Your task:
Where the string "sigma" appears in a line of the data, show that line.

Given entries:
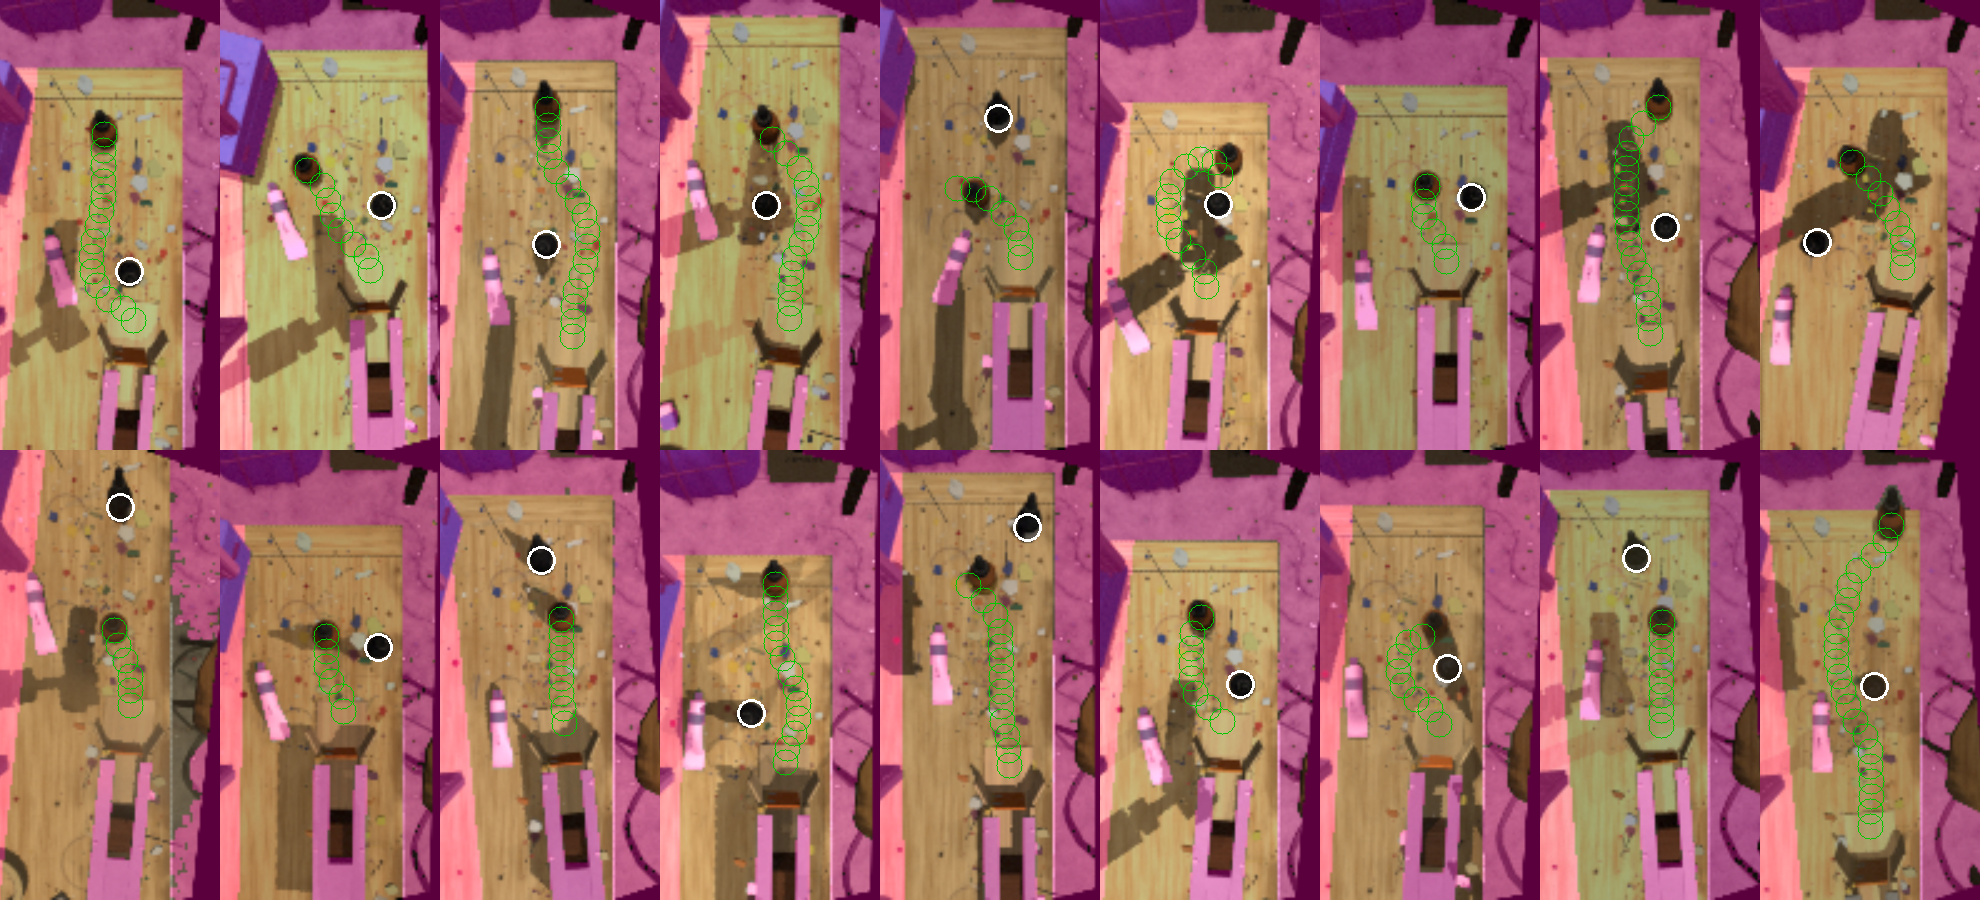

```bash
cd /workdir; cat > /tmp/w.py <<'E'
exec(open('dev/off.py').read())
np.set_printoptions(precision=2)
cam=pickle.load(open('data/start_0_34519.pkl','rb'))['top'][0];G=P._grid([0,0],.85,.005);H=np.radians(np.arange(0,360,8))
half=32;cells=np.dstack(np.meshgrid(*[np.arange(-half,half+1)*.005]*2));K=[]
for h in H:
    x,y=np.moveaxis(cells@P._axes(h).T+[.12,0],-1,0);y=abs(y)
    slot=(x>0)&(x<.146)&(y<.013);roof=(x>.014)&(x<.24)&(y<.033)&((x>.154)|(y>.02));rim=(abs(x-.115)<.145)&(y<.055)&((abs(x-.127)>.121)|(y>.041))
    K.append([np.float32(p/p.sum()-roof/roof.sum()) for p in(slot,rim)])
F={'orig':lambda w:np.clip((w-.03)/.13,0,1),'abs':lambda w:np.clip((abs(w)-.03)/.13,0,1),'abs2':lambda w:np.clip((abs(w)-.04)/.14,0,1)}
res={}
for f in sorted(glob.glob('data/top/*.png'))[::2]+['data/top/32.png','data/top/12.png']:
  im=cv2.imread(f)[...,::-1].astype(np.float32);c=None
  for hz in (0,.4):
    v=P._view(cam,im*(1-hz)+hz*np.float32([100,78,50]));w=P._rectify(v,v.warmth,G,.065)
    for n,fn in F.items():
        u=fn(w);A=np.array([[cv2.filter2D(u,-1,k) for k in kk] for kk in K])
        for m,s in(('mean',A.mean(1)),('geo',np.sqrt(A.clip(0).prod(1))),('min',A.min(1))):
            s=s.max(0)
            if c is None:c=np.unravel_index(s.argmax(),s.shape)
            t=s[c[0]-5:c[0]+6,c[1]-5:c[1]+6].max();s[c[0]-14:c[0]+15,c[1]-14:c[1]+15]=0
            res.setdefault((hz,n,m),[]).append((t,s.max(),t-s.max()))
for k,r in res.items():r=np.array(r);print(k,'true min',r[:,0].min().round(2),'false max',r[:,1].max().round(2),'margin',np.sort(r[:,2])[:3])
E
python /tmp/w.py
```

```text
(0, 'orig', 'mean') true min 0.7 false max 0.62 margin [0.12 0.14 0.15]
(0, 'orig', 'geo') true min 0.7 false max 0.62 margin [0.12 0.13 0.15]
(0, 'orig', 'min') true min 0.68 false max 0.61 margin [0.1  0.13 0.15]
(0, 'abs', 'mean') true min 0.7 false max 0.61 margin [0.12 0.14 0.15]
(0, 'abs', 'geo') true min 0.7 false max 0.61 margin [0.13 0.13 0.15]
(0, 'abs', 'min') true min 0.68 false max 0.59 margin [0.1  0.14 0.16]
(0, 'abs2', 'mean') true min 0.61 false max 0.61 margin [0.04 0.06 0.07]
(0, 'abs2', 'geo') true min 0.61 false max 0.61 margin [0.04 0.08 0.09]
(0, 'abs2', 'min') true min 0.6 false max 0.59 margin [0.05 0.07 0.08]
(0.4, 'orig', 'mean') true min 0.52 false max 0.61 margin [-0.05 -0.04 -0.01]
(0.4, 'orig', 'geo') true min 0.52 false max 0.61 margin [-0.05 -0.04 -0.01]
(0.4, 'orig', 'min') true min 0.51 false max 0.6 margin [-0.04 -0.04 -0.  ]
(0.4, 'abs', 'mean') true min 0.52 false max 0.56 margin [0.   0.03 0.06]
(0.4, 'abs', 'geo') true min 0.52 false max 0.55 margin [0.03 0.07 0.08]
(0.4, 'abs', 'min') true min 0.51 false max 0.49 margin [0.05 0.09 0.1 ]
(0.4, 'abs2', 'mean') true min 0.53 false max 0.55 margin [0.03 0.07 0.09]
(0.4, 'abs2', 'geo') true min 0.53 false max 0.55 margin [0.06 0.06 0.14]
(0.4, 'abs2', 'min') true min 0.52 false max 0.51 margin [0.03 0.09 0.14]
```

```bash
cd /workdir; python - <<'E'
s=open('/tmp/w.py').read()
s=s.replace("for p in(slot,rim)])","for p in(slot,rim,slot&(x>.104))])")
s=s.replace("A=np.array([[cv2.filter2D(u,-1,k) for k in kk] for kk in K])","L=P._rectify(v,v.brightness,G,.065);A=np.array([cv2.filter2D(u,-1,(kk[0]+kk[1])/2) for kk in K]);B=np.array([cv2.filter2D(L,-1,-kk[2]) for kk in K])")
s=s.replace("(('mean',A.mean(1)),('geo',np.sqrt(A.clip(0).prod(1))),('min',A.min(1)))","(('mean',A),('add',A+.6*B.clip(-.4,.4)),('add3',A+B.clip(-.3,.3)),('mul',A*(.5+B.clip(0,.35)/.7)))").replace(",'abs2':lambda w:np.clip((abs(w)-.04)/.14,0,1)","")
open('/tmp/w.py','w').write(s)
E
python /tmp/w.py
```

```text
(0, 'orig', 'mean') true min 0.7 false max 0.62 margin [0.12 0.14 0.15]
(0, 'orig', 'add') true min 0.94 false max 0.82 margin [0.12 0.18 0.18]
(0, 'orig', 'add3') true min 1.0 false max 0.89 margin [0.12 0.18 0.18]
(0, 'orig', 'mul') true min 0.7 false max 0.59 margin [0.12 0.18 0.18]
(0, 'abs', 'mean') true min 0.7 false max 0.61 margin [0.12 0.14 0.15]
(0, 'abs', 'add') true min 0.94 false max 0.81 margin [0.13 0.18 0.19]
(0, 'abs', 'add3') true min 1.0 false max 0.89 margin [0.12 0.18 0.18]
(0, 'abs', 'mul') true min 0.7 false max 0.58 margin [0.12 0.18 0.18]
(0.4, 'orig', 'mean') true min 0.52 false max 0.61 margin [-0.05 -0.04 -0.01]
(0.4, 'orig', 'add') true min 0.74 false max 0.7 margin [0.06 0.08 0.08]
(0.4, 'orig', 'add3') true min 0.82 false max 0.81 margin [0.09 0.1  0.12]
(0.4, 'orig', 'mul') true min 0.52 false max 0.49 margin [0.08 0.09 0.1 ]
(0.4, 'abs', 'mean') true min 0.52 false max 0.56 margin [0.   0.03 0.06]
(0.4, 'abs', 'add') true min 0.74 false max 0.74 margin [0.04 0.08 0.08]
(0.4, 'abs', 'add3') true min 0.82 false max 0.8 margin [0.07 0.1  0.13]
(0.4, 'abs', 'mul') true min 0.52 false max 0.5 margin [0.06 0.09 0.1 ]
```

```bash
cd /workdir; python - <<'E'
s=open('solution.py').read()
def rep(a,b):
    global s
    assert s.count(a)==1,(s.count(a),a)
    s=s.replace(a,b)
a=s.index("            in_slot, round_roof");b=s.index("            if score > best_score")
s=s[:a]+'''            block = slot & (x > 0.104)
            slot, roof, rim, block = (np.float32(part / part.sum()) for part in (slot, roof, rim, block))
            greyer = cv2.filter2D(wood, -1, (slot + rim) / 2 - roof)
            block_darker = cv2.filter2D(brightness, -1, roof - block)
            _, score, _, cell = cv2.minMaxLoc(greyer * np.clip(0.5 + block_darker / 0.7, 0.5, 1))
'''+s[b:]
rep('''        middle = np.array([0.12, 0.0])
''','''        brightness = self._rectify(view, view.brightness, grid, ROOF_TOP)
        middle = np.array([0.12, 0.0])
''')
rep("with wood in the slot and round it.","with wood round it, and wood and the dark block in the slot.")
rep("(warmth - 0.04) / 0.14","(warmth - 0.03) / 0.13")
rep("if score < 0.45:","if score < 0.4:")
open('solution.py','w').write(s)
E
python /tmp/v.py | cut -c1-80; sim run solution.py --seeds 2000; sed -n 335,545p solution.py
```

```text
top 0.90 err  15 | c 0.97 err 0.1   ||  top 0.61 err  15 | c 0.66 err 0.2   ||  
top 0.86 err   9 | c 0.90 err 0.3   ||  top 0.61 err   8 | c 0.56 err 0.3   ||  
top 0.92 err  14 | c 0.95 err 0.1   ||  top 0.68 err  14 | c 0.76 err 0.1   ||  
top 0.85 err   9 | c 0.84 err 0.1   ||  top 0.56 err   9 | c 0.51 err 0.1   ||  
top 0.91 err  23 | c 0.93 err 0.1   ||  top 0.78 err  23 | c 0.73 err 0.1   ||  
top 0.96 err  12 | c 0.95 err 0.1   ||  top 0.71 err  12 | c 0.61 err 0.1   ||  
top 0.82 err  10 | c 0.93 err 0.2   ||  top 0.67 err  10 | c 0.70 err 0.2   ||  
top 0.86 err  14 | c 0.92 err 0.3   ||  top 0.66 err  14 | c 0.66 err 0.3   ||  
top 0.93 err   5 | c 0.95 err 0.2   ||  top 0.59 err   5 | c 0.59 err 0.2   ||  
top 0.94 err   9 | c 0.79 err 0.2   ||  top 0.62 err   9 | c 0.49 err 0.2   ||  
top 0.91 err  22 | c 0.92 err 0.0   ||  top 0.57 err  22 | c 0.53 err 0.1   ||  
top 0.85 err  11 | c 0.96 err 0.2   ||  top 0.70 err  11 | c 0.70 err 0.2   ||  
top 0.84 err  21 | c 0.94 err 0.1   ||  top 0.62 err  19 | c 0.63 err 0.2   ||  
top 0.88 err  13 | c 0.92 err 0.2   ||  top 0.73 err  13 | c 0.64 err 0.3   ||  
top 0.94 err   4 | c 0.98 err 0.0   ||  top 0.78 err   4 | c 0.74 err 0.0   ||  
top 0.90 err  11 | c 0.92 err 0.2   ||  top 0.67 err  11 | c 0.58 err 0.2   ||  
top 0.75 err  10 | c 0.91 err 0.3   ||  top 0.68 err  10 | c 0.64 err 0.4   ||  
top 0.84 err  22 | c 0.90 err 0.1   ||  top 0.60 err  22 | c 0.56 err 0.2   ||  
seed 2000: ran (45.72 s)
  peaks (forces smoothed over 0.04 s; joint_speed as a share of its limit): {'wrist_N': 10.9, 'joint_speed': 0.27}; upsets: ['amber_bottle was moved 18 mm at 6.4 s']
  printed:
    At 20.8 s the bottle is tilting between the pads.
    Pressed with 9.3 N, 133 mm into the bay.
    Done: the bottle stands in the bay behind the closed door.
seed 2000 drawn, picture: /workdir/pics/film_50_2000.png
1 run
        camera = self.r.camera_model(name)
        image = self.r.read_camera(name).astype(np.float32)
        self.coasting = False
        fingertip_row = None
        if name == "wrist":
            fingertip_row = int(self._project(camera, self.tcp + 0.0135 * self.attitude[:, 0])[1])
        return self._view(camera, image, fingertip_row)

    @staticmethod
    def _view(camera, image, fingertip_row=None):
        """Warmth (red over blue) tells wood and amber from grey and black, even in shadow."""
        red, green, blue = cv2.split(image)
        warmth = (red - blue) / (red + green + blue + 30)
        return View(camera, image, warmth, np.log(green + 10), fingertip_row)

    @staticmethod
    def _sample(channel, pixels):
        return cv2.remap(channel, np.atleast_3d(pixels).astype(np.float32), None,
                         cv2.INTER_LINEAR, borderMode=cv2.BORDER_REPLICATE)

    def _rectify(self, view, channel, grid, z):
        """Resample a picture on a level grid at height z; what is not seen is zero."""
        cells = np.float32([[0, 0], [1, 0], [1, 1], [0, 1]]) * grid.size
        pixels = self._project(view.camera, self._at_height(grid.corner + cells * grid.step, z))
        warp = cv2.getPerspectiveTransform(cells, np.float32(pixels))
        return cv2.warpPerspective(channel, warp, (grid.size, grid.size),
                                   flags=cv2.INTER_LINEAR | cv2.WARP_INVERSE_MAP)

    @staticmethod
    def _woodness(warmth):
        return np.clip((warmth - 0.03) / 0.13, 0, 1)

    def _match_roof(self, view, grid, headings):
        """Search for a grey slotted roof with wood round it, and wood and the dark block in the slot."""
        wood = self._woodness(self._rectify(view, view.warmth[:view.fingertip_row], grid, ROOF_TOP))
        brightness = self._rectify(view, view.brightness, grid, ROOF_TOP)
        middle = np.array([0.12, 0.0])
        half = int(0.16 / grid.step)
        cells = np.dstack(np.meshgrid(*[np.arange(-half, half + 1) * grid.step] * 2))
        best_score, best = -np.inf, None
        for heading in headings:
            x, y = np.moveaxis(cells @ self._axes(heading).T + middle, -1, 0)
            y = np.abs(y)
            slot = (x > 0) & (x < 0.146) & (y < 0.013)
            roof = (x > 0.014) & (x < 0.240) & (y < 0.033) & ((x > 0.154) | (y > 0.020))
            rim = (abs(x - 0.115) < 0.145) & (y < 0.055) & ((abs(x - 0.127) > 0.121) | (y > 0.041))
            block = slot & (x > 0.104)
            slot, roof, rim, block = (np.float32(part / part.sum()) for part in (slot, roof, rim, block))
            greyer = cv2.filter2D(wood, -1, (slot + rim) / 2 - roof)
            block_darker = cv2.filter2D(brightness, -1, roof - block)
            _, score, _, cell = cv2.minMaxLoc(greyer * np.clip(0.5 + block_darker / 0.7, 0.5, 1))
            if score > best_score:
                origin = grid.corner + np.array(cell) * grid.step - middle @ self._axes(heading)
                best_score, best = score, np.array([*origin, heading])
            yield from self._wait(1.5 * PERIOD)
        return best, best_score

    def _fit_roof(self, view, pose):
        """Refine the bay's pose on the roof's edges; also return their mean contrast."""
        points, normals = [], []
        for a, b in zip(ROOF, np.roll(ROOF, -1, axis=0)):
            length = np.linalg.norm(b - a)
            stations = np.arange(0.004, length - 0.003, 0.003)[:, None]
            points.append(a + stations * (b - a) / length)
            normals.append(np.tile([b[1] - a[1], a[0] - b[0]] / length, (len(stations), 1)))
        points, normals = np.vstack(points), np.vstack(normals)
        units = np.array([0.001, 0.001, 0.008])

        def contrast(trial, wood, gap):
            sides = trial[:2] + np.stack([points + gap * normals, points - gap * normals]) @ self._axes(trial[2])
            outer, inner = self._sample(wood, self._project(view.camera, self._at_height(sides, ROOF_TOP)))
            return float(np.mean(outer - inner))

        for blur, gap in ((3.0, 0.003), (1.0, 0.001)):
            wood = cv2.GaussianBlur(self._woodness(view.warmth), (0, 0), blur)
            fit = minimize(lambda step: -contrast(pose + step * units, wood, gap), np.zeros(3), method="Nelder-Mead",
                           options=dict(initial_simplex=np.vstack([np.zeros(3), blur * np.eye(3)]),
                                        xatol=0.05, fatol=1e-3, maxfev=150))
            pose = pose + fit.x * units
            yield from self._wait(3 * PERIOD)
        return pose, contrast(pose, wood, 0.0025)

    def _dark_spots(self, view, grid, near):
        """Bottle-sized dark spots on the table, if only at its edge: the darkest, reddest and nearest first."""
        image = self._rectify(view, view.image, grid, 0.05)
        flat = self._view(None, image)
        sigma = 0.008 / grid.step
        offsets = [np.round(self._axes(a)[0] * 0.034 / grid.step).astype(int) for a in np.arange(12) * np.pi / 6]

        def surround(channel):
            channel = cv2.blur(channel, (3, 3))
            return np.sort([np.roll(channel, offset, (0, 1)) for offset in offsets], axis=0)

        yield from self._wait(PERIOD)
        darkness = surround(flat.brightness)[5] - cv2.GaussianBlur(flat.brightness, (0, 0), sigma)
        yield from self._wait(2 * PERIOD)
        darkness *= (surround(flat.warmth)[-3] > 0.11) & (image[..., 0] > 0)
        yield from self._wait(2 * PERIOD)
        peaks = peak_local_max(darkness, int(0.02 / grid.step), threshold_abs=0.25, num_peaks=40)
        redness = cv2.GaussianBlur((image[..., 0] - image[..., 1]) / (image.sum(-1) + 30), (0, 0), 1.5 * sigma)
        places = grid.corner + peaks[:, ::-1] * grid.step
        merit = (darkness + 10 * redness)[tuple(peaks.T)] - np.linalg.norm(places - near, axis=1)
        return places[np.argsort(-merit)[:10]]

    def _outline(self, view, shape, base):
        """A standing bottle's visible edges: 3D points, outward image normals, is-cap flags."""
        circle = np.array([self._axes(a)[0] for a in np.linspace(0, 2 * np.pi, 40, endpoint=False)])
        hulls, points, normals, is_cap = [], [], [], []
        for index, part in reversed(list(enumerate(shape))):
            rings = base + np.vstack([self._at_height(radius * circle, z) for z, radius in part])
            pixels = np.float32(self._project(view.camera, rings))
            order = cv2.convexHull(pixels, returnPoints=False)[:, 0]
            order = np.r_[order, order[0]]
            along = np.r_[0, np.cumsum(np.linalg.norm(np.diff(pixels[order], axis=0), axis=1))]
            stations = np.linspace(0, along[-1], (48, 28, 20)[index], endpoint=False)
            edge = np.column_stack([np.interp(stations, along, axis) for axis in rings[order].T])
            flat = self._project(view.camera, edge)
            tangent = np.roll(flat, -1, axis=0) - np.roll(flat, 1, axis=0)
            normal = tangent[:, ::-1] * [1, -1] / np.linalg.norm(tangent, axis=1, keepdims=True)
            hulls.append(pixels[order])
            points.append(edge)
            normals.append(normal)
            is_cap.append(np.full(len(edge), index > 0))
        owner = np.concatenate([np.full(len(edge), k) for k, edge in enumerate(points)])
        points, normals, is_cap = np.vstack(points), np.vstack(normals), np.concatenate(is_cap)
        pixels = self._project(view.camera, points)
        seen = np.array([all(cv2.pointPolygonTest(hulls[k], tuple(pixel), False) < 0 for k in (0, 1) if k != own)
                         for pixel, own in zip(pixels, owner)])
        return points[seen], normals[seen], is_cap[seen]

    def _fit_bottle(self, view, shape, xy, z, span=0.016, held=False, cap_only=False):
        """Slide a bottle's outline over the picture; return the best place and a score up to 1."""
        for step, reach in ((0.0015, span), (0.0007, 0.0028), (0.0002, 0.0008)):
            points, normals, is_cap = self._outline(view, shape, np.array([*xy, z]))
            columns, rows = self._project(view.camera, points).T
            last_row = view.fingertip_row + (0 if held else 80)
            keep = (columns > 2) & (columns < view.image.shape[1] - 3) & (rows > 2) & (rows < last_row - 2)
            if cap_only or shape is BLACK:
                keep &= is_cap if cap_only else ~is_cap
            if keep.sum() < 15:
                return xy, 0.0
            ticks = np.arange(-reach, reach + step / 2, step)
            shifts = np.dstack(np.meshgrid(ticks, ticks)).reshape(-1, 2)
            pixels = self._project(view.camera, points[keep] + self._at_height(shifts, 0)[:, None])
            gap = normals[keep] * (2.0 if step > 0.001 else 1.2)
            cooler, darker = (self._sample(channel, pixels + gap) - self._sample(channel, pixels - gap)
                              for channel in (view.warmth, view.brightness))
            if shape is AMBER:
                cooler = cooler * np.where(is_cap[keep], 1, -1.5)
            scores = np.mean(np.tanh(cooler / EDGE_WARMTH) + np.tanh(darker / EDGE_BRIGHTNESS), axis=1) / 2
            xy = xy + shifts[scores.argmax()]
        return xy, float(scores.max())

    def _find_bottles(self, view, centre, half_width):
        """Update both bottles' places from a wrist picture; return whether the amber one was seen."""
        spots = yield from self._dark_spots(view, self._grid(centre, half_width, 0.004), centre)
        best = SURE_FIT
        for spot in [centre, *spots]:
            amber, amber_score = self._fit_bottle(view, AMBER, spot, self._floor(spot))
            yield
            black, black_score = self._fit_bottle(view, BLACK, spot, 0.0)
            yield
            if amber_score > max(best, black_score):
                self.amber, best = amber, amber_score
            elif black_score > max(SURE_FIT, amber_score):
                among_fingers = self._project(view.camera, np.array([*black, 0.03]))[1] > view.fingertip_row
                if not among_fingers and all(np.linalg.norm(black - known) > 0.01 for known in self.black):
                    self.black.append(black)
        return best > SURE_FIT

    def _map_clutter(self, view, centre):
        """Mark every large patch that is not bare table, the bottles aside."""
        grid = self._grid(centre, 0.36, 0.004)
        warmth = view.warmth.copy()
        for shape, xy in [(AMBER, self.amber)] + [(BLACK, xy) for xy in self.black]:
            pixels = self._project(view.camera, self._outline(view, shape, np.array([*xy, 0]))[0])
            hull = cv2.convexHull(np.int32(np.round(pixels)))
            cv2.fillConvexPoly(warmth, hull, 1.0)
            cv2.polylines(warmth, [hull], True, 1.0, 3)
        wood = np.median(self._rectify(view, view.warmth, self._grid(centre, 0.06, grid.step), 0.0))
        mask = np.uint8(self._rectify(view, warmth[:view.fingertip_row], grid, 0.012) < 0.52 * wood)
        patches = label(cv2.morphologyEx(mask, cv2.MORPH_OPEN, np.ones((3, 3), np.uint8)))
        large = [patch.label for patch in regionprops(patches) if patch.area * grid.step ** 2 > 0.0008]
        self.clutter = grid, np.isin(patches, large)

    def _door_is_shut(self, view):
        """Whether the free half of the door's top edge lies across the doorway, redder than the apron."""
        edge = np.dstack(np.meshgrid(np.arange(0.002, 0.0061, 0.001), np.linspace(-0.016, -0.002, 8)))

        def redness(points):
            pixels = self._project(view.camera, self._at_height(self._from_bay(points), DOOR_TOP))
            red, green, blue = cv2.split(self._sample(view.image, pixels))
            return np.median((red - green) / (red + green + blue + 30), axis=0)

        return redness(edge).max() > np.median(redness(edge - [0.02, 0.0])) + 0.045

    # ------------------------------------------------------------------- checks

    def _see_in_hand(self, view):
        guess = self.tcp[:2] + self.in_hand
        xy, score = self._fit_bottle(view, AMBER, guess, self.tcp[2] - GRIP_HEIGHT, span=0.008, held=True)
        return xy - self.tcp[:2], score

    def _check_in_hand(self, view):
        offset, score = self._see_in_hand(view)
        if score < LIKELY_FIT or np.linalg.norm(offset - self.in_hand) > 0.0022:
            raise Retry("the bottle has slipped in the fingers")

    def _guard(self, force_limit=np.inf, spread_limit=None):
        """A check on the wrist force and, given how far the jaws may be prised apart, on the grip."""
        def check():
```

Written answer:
        sigma = 0.008 / grid.step
        darkness = surround(flat.brightness)[5] - cv2.GaussianBlur(flat.brightness, (0, 0), sigma)
        redness = cv2.GaussianBlur((image[..., 0] - image[..., 1]) / (image.sum(-1) + 30), (0, 0), 1.5 * sigma)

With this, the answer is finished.